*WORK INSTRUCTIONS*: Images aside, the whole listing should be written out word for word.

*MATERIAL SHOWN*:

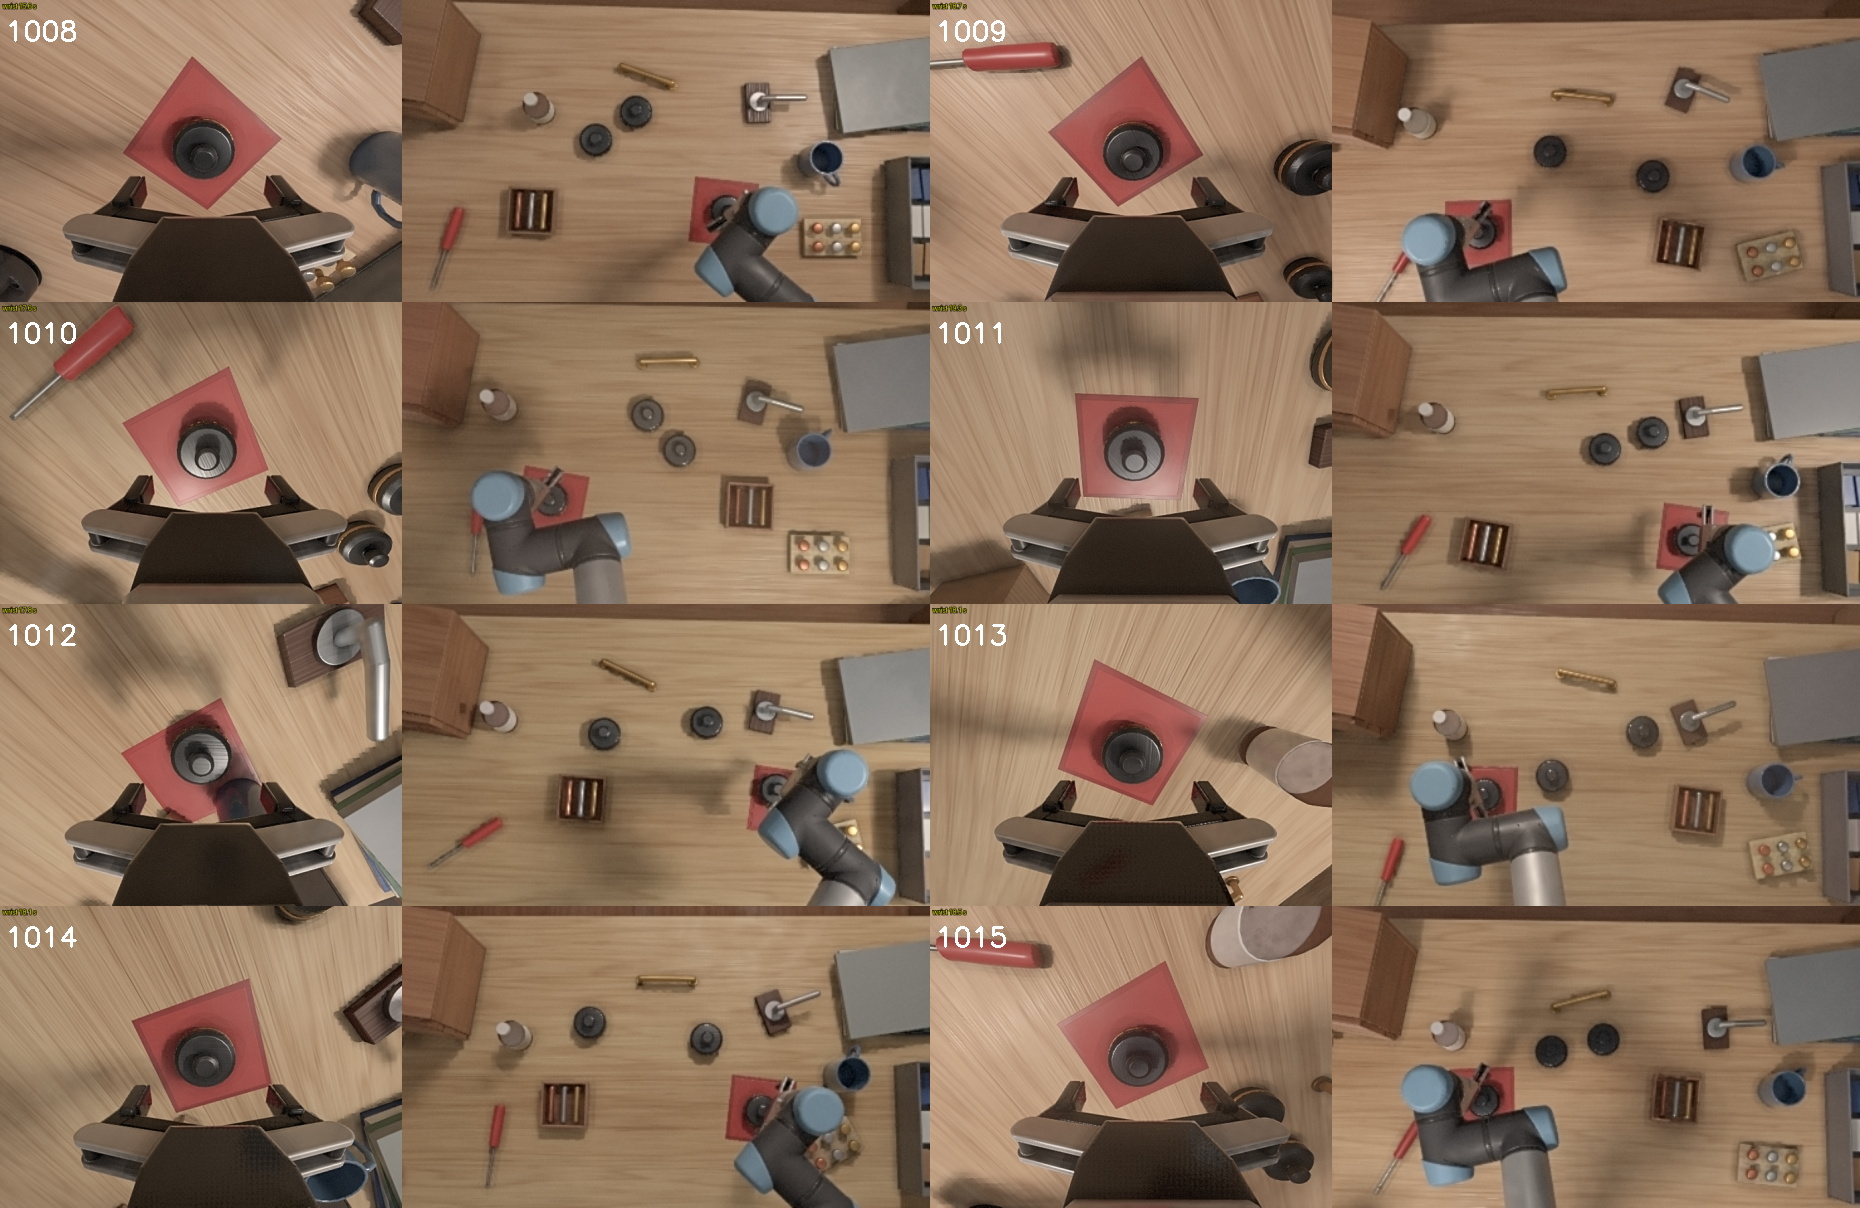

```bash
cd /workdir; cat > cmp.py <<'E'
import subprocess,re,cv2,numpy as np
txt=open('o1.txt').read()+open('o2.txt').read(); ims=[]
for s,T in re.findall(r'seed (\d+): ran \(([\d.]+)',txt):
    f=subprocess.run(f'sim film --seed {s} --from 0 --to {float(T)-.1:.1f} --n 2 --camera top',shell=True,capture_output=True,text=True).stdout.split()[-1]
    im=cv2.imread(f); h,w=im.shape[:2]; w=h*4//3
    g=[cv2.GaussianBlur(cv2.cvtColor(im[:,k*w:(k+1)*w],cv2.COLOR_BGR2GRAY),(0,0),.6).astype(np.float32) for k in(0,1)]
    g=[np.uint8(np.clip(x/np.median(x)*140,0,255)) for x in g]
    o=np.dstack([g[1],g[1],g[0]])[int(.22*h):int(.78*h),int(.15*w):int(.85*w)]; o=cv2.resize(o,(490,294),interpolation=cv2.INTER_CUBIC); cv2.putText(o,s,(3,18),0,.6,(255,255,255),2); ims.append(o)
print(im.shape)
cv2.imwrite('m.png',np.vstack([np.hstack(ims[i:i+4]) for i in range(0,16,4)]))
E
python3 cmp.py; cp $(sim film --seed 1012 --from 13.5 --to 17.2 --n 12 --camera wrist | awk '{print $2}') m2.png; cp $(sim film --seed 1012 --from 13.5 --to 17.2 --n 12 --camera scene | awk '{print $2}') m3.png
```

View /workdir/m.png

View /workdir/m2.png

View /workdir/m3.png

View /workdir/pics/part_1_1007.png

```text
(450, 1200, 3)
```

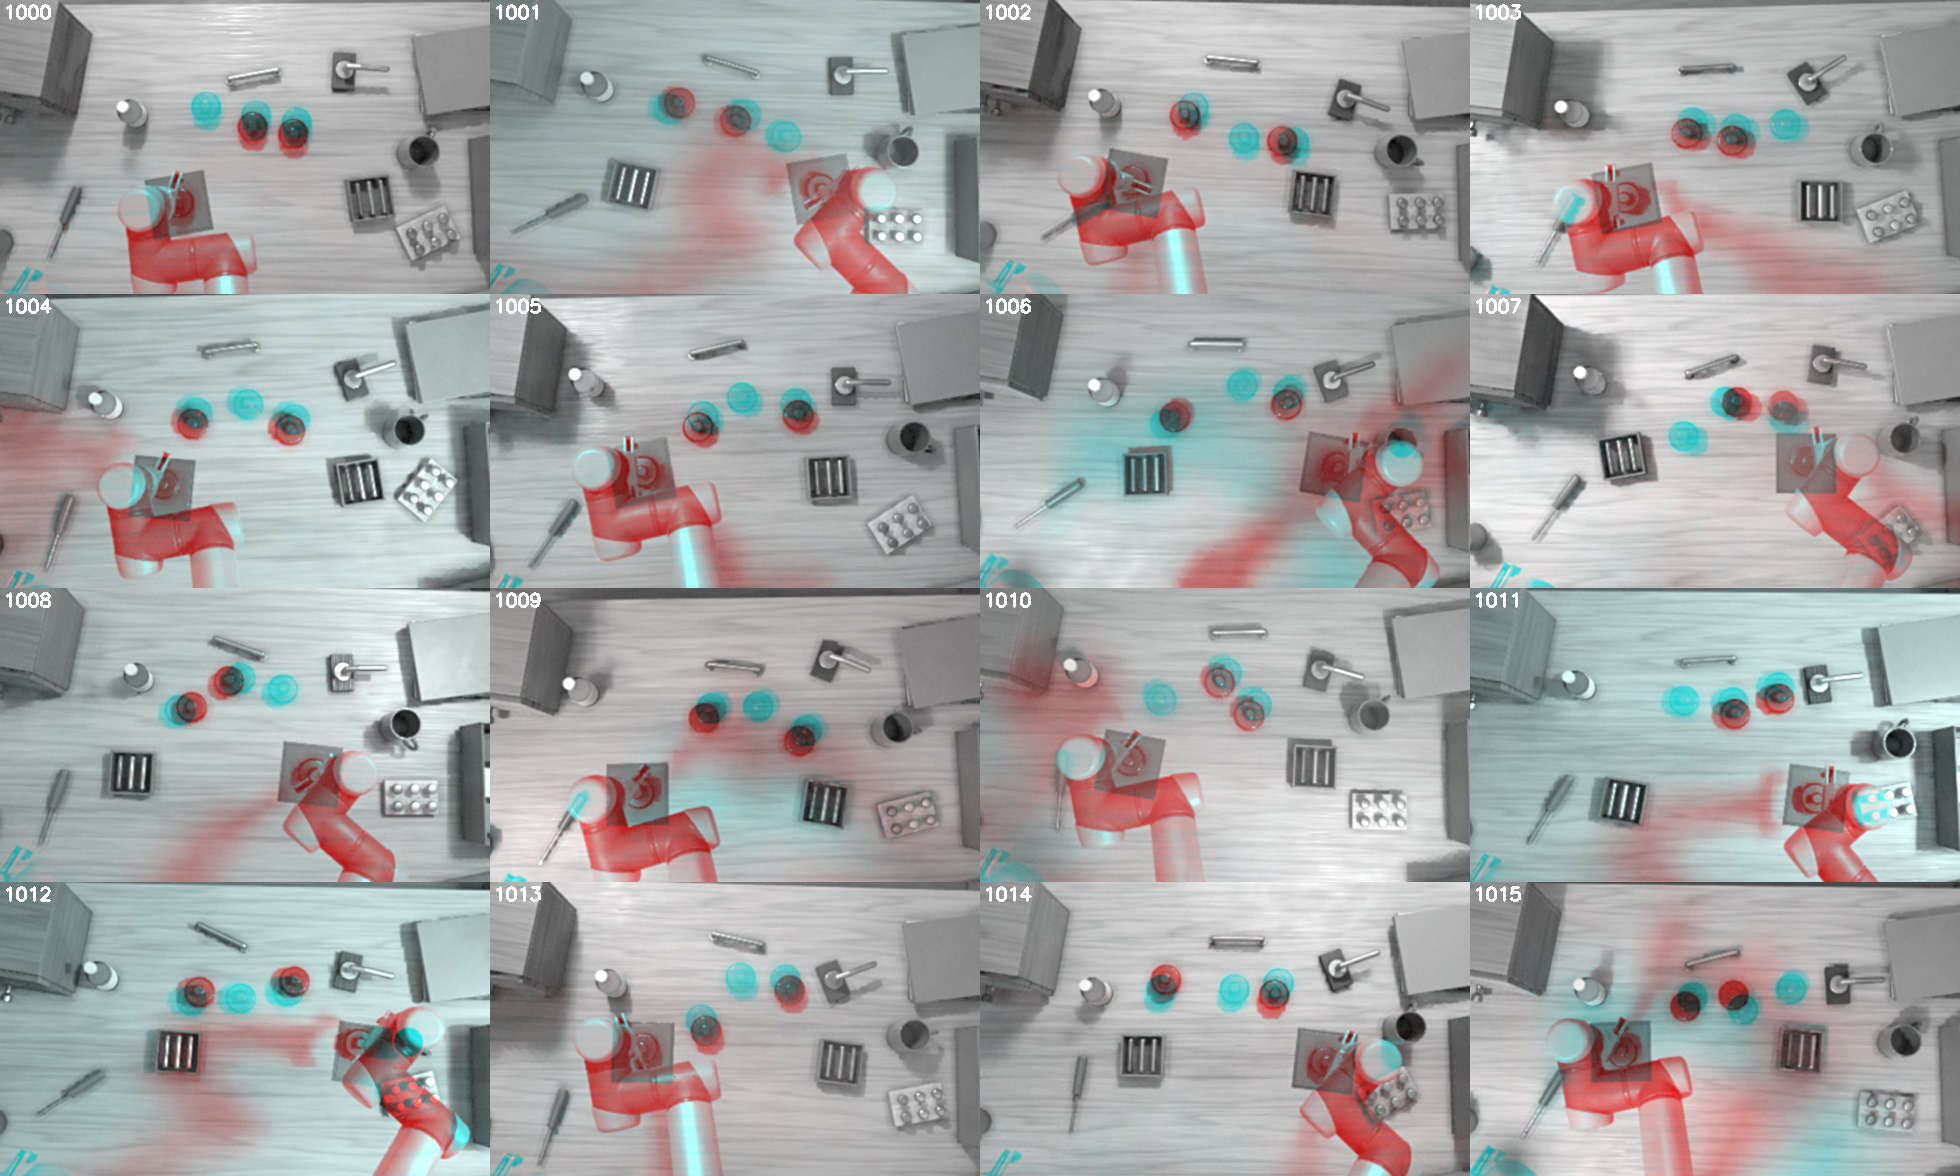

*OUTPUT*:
```bash
cd /workdir; cat > cmp.py <<'E'
import subprocess,re,cv2,numpy as np
txt=open('o1.txt').read()+open('o2.txt').read(); ims=[]
for s,T in re.findall(r'seed (\d+): ran \(([\d.]+)',txt):
    f=subprocess.run(f'sim film --seed {s} --from 0 --to {float(T)-.1:.1f} --n 2 --camera top',shell=True,capture_output=True,text=True).stdout.split()[-1]
    im=cv2.imread(f); h,w=im.shape[:2]; w=h*4//3
    g=[cv2.GaussianBlur(cv2.cvtColor(im[:,k*w:(k+1)*w],cv2.COLOR_BGR2GRAY),(0,0),.6).astype(np.float32) for k in(0,1)]
    g=[np.uint8(np.clip(x/np.median(x)*140,0,255)) for x in g]
    o=np.dstack([g[1],g[1],g[0]])[int(.22*h):int(.78*h),int(.15*w):int(.85*w)]; o=cv2.resize(o,(490,294),interpolation=cv2.INTER_CUBIC); cv2.putText(o,s,(3,18),0,.6,(255,255,255),2); ims.append(o)
print(im.shape)
cv2.imwrite('m.png',np.vstack([np.hstack(ims[i:i+4]) for i in range(0,16,4)]))
E
python3 cmp.py; cp $(sim film --seed 1012 --from 13.5 --to 17.2 --n 12 --camera wrist | awk '{print $2}') m2.png; cp $(sim film --seed 1012 --from 13.5 --to 17.2 --n 12 --camera scene | awk '{print $2}') m3.png
```

View /workdir/m.png

View /workdir/m2.png

View /workdir/m3.png

View /workdir/pics/part_1_1007.png

```text
(450, 1200, 3)
```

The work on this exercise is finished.